What you should see after implementation
When looking at your campaigns in Google, instead of seeing your campaigns being listed as Limited by Budget, all campaigns should be listed as Eligible.
Feel free to share your individual experiences with limited by budget campaigns in the comments below. Good luck!
Very interesting article and concept!
Question: its common knowledge that having a high CTR lowers CPC, a reward from Google for having a high CTR.
Is it better to bid $2, have a higher ad position and therefore higher CTR, and get an actual CPC of $1? Or better to do like you said, and lower the bid.
Thanks Natanel. Google does reward you for having an outstanding CTR but the variance isn’t that big from a good CTR. However, if you have a very poor CTR then you’ll run into a big CPC penalization. What I have found though in most all cases is that keywords will still hold a relatively good Quality Score even if you’ve been in a lower position for awhile.

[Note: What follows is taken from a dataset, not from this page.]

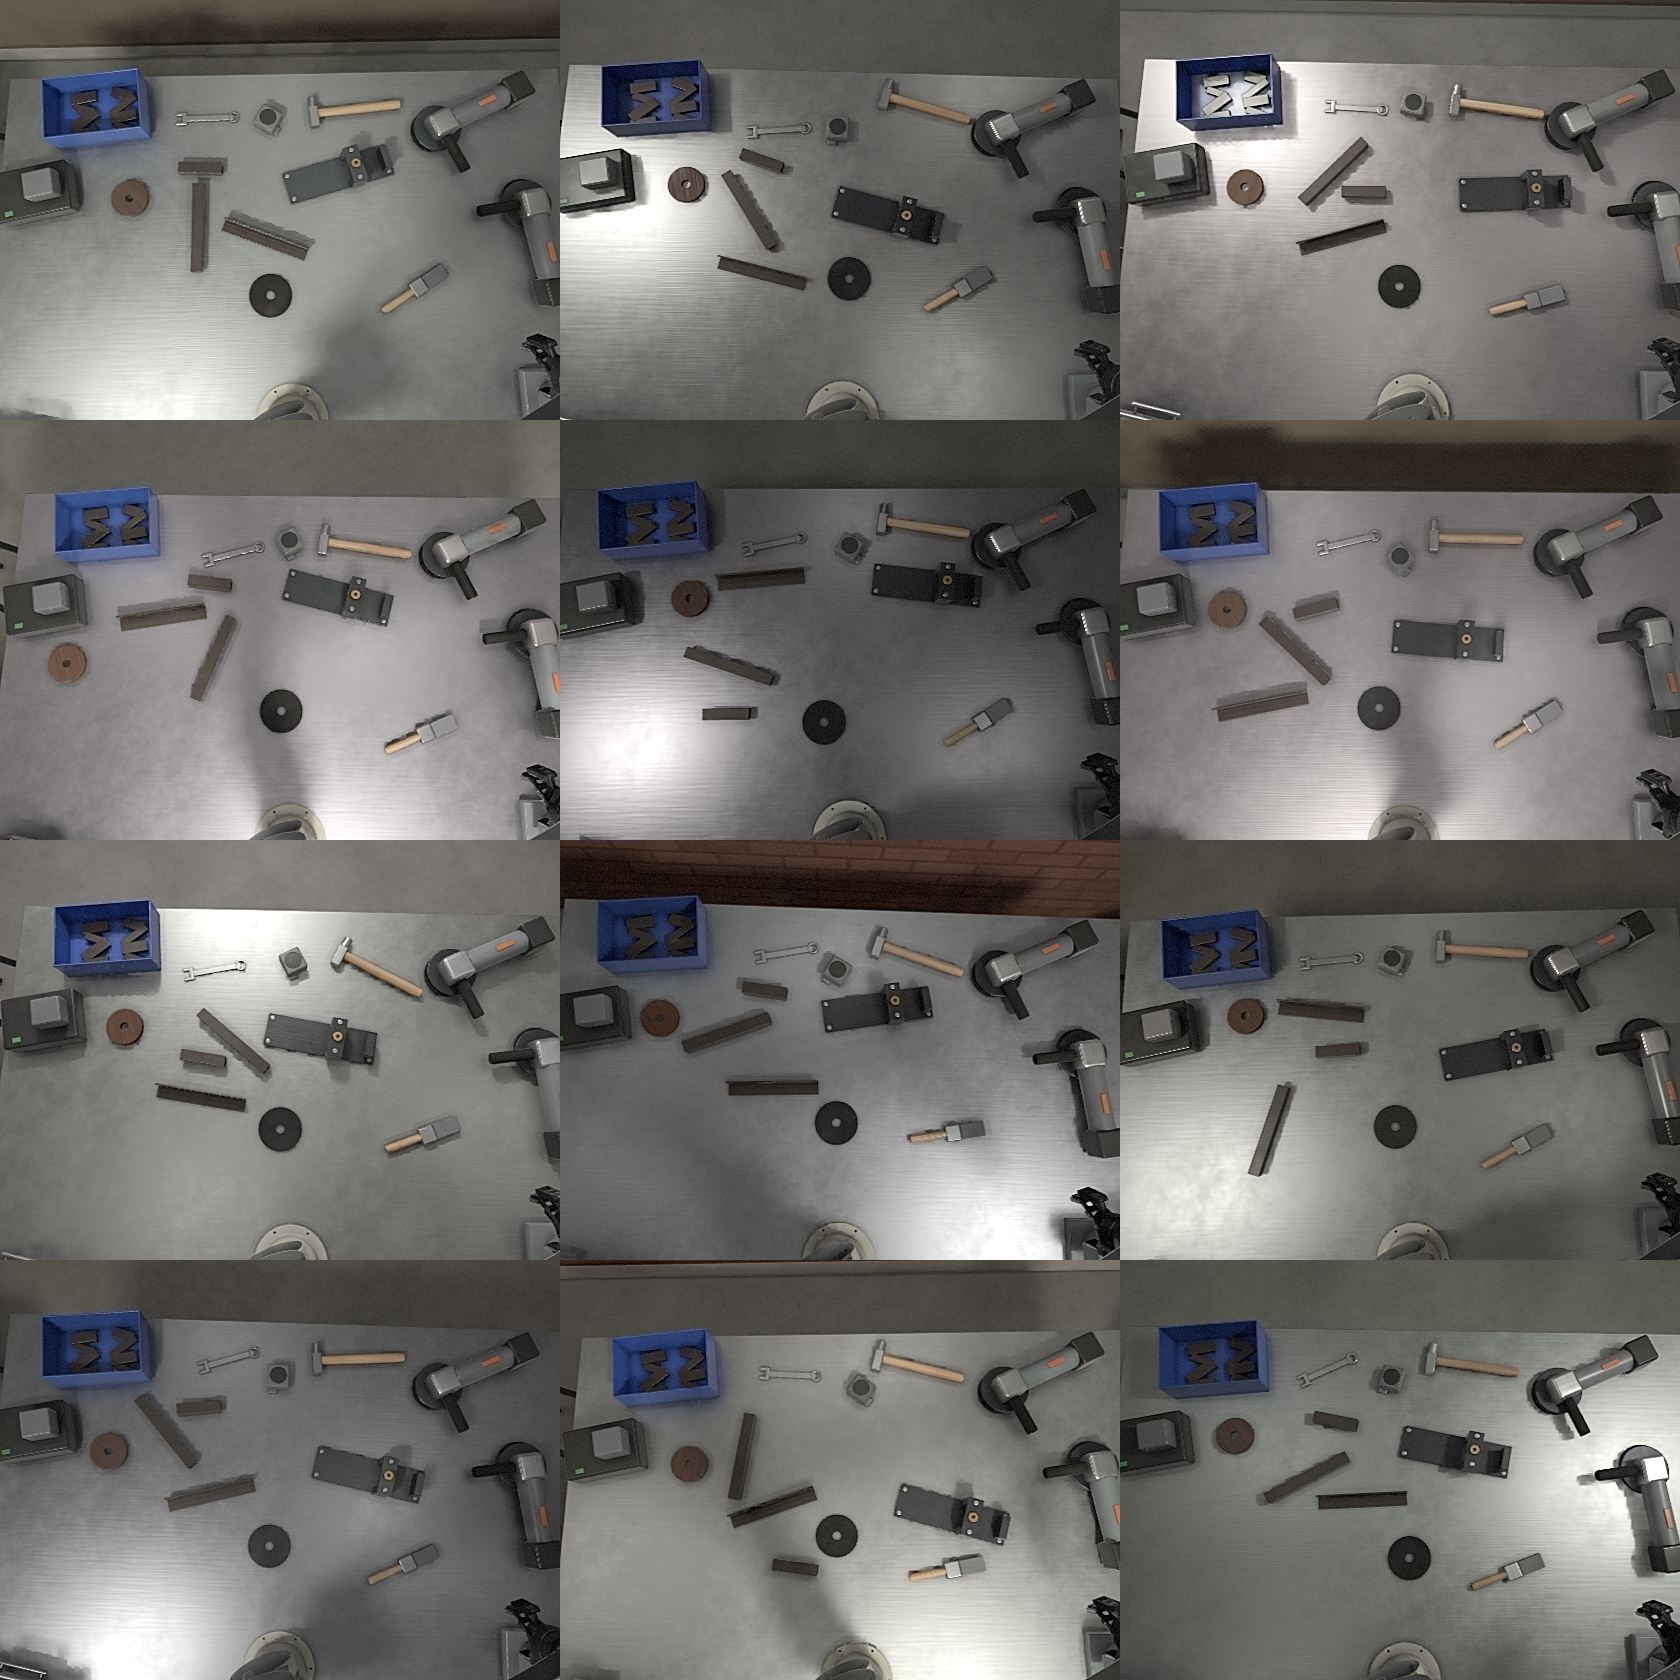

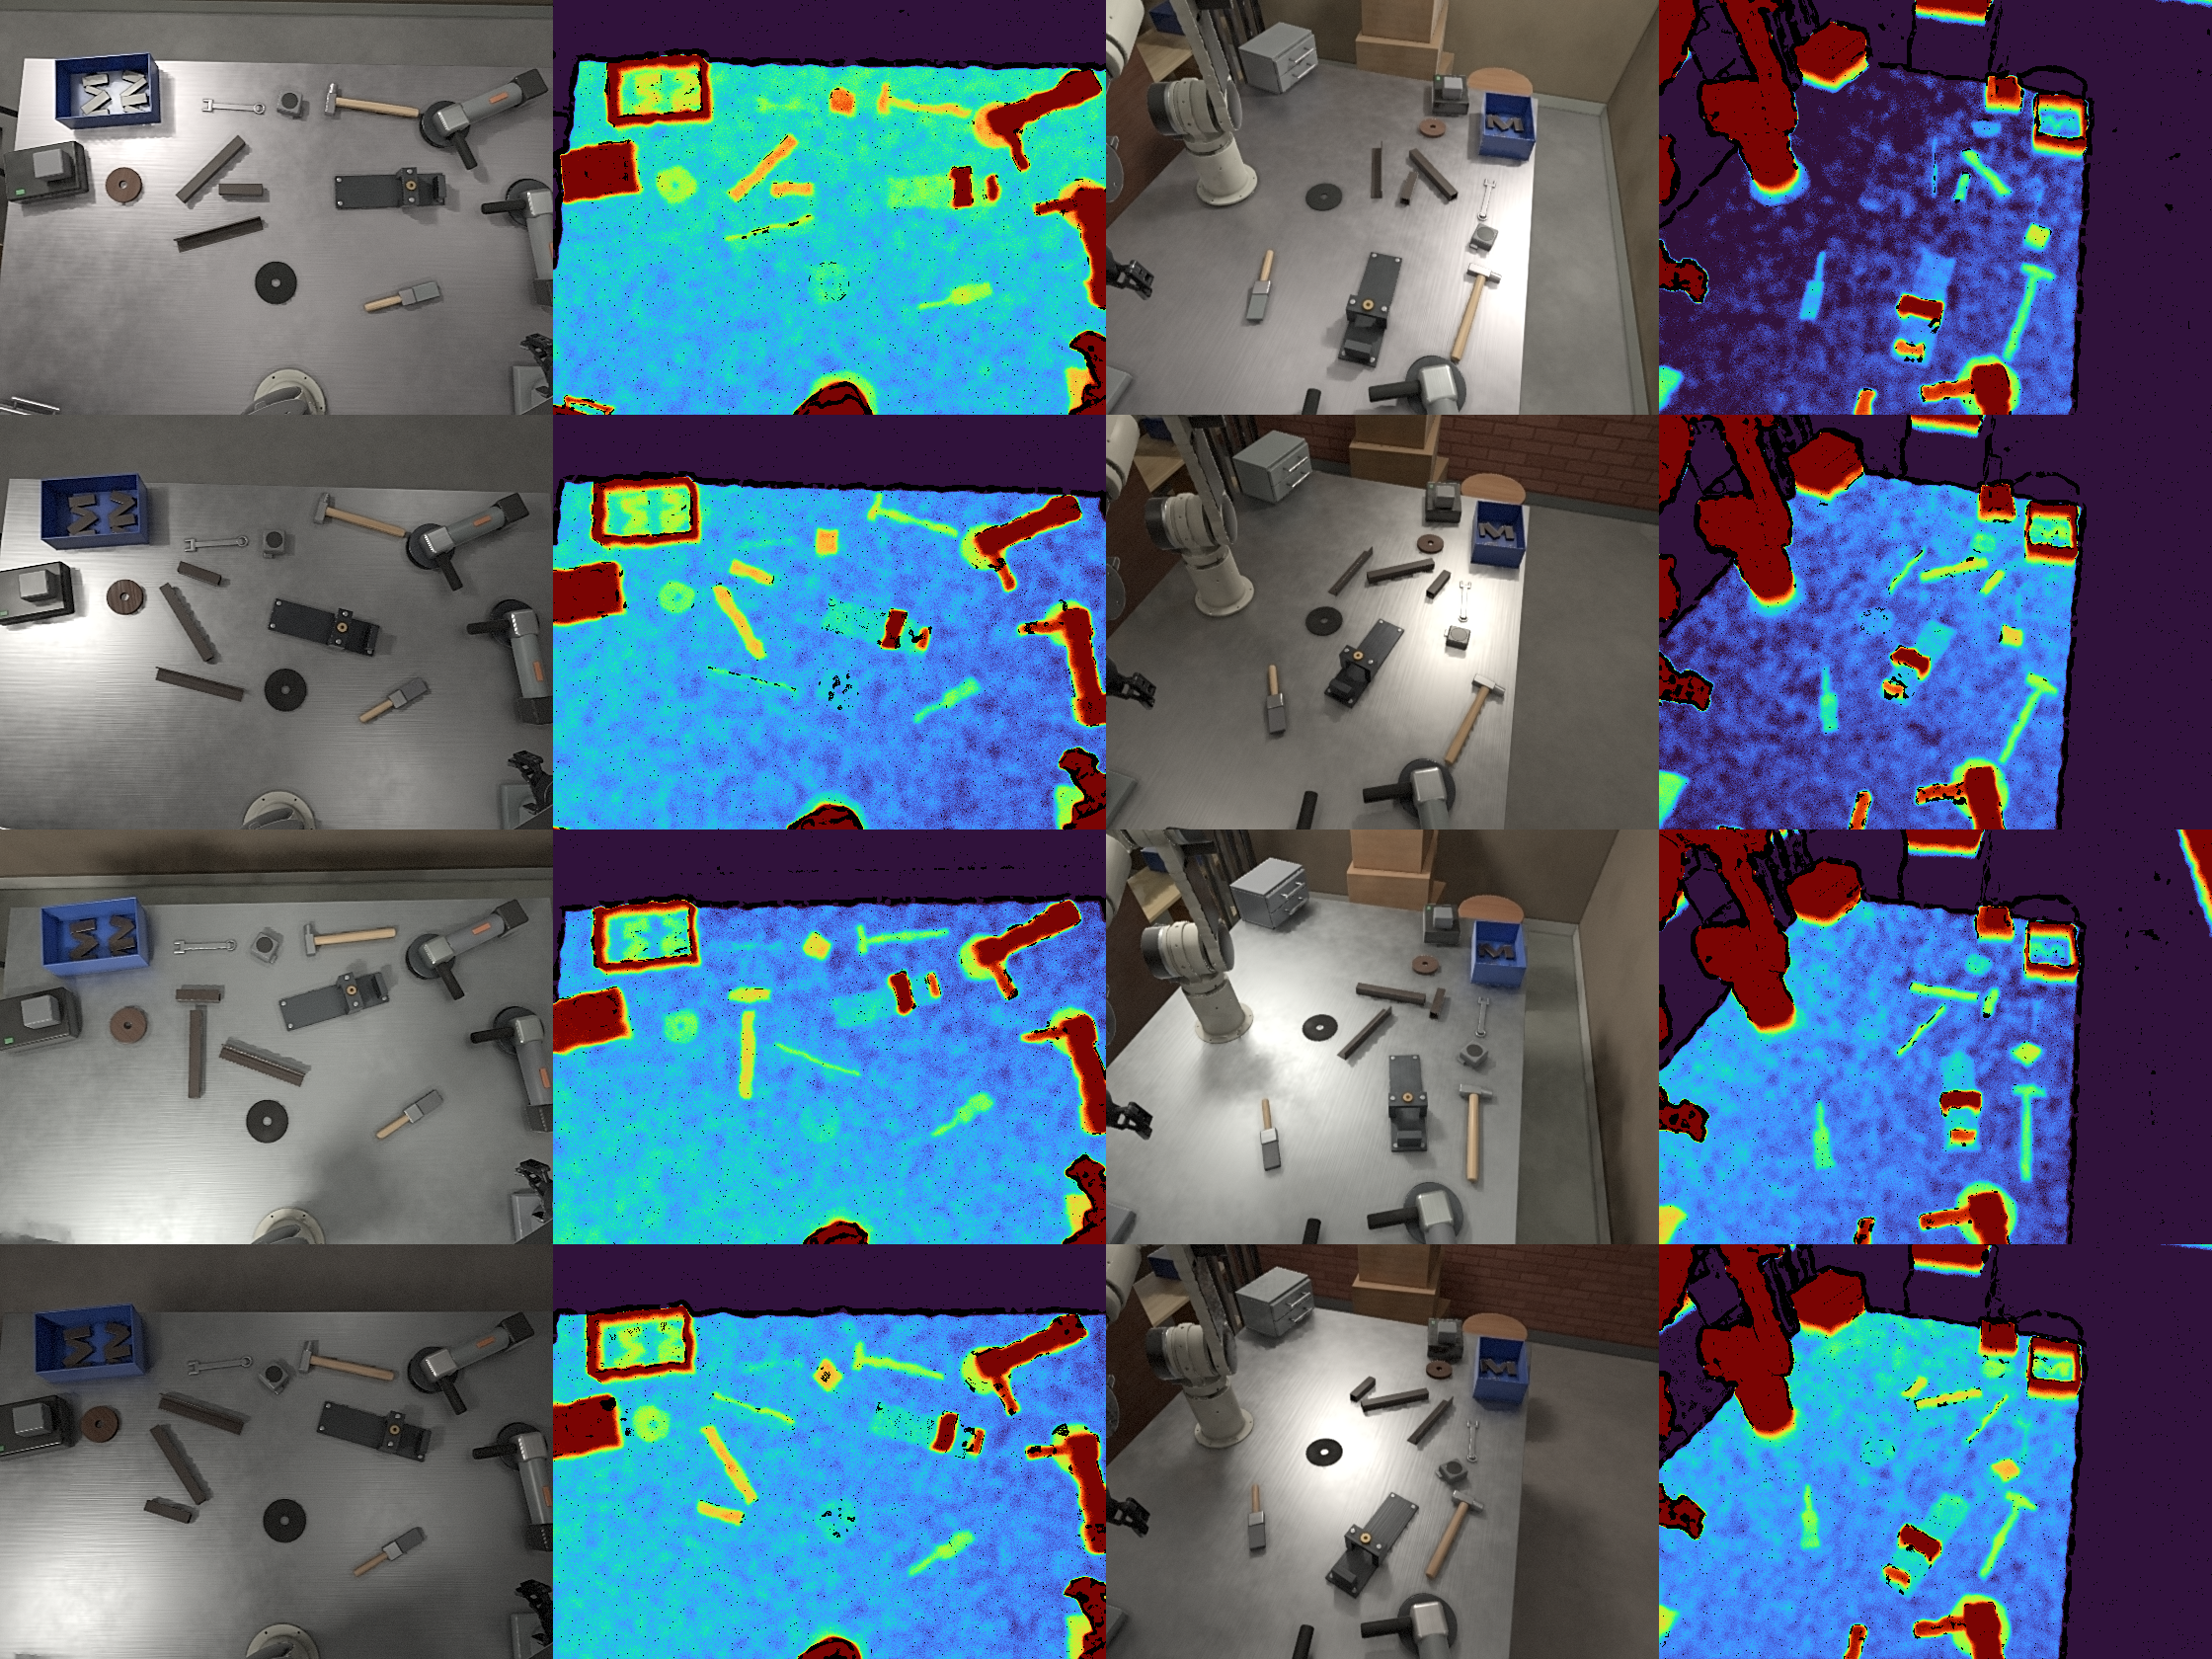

The savings you gain by decreasing CPCs for limited by budget campaigns far outweigh any decrease in Quality Score and impact on relative CPCs in regard to ad position. Also, with accelerated spend on, you can often still be in your same position, but you just pay less for it because you are competing more often, even though you are theoretically losing auctions more often. Keep in mind, this optimization can be made right away wherein fixing historical CTR/Quality score can take a bit more time. You can always do this temporarily then revert after you’ve garnered the savings sought after if you see any sort of dip in performance but I have yet to see any negative impact from this type of optimization in my experience. Let me know how it works for you!